The corporate attack on Certificate of Need

The single strongest regulation protecting New York patients — the Certificate of Need process — is under attack! And powerful corporate interests and private hospital chains are hoping no one notices.

In December, the Public Health and Health Planning Committee voted on new regulations that significantly water down our state’s Certificate of Need process. If they get their way:

  • Private hospitals will be able to close units and cut services for “unprofitable” patients – and shift the burden on to our public and community hospitals.
  • For-profit hospital chains will find the door wide open to come in to our state.
  • Communities and patients will be silenced when hospitals want to close services. Nurses will be laid off. Staffing will get worse.
  • Our state’s healthcare divide will get worse. Even more New Yorkers – especially working people, people of color, and people in rural areas – won’t be able to get access to the care they need.

Nurses were at that hearing in December. They tried to speak. The so-called Public Health and Health Planning Committee refused to let us talk – while Healthcare Association of New York State (the employers’ union) praised the deregulation.

But the fight is not over. Far from it.

Any change to Certificate of Need has to be approved by our lawmakers in Albany.

And you can bet they will hearing from nurses like you and me.

A VOICE FOR PATIENTS

I probably don’t need to tell you why Certificate of Need is so important.

It gives patients, nurses, and communities a voice in decisions that could help or hurt patient care.

It’s one of the few tools we have to hold big private hospitals accountable. And it’s a critical protection for our public sector hospitals.

No wonder healthcare administrators are so eager to get rid of it or water it down.

They don’t think patients or communities should have a voice. They want to make decisions about which units should close or stay open on their own – based only on the bottom line.

A TASTE OF WHAT’S TO COME

Nurses and patients at St. Luke’s Roosevelt got a taste of what’s to come if Certificate of Need deregulation goes through.

Very quietly, after Hurricane Sandy, administrators at Manhattan’s St. Luke’s Roosevelt Hospital pulled a sneak attack on patient care. They eliminated an unprofitable pediatric unit and merged a detox unit into a separate substance abuse unit.

Those closures should have been subject to Certificate of Need review, but the hospital used the pretext of an emergency to cut services without input from the Harlem community or the state.

Under a weakened Certificate of Need process, that kind of unilateral, unaccountable action will become the norm.

WHAT THE PRIVATE HOSPITALS WANT

Top tier hospitals want to to be able to pick and choose what services they provide – based solely on profit.

They want to poach insured patients from public and community hospitals, and shift unprofitable patients onto our safety net facilities.

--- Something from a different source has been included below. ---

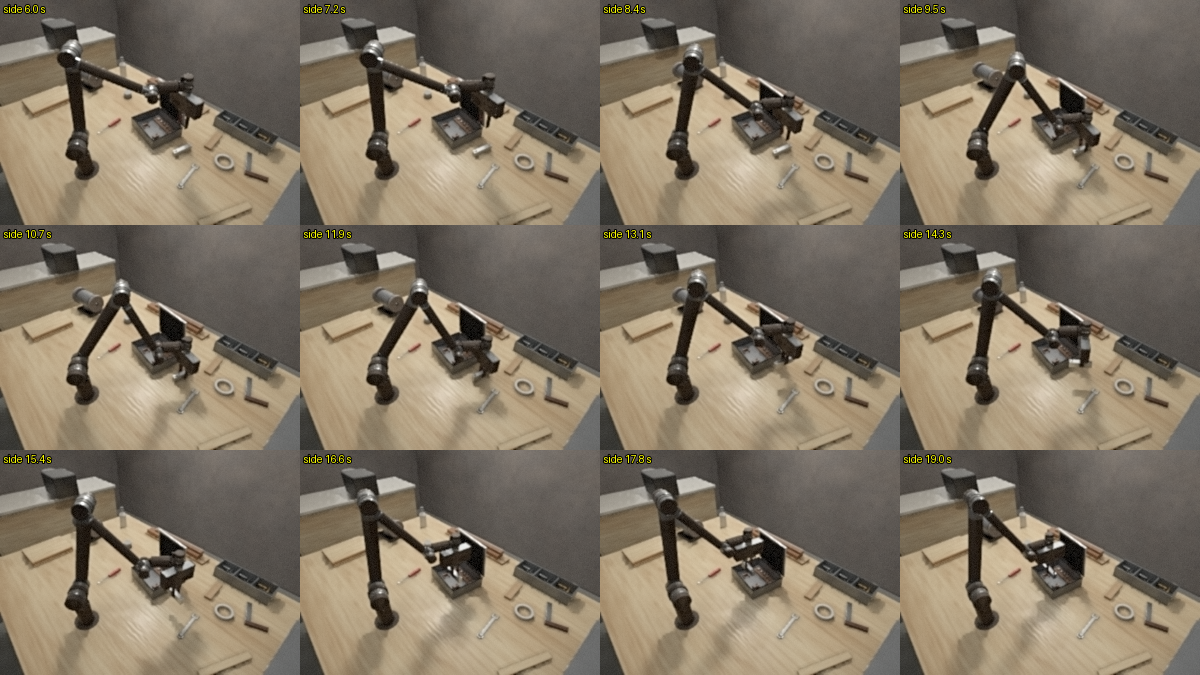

We know that’s already been going on for years. If lawmakers take the teeth out of Certificate of Need, the disparities in our healthcare system will get worse – much worse.

Units will close. Nurses will be laid off. Staffing will get worse.

Public hospitals, community hospitals, their patients, and taxpayers will pay the price.

THE FAILED FOR-PROFIT MODEL

It gets worse. If lawmakers deregulate Certificate of Need, they will open the door to for-profit hospital chains. 
These hospital chains have destroyed patient care in other states.

I know first-hand. I spent the last twenty years in California, taking on the for-profit chains like HCA and Tenet. They have shown again and again by their action that they will sacrifice patient care for profit – every time.

But don’t just take my word on it. A recent story in The New York Times said that for-profit giant HCA’s practices include denying emergency room care; questionable and potentially fraudulent billing practices; providing sub-standard specialty care such as dialysis; the overuse of lucrative cardiac procedures and poor nursing staff levels, resulting in pressure ulcers; infections and avoidable deaths.

We can’t let them do that to New York patients.

NURSES WILL BE HEARD

Here’s the good news. Nurses at St. Luke’s Roosevelt are fighting back against the patient care cuts.

They’ve been reaching out to lawmakers, the press, and the public to save their units and save patient care. Thanks to their action, they’ve forced St. Luke’s to reverse course and submit the closure to the Certificate of Need process.

I am confident that New York nurses across our state will follow their lead and fight to save Certificate of Need.

The corporate healthcare giants tried the sneak attack. They tried to silence us. But nurses will be heard.

We are going to take our concerns to Albany. We are going to let our governor and our legislators know how important Certificate of Need is. We are going to fight. I hope you will join me.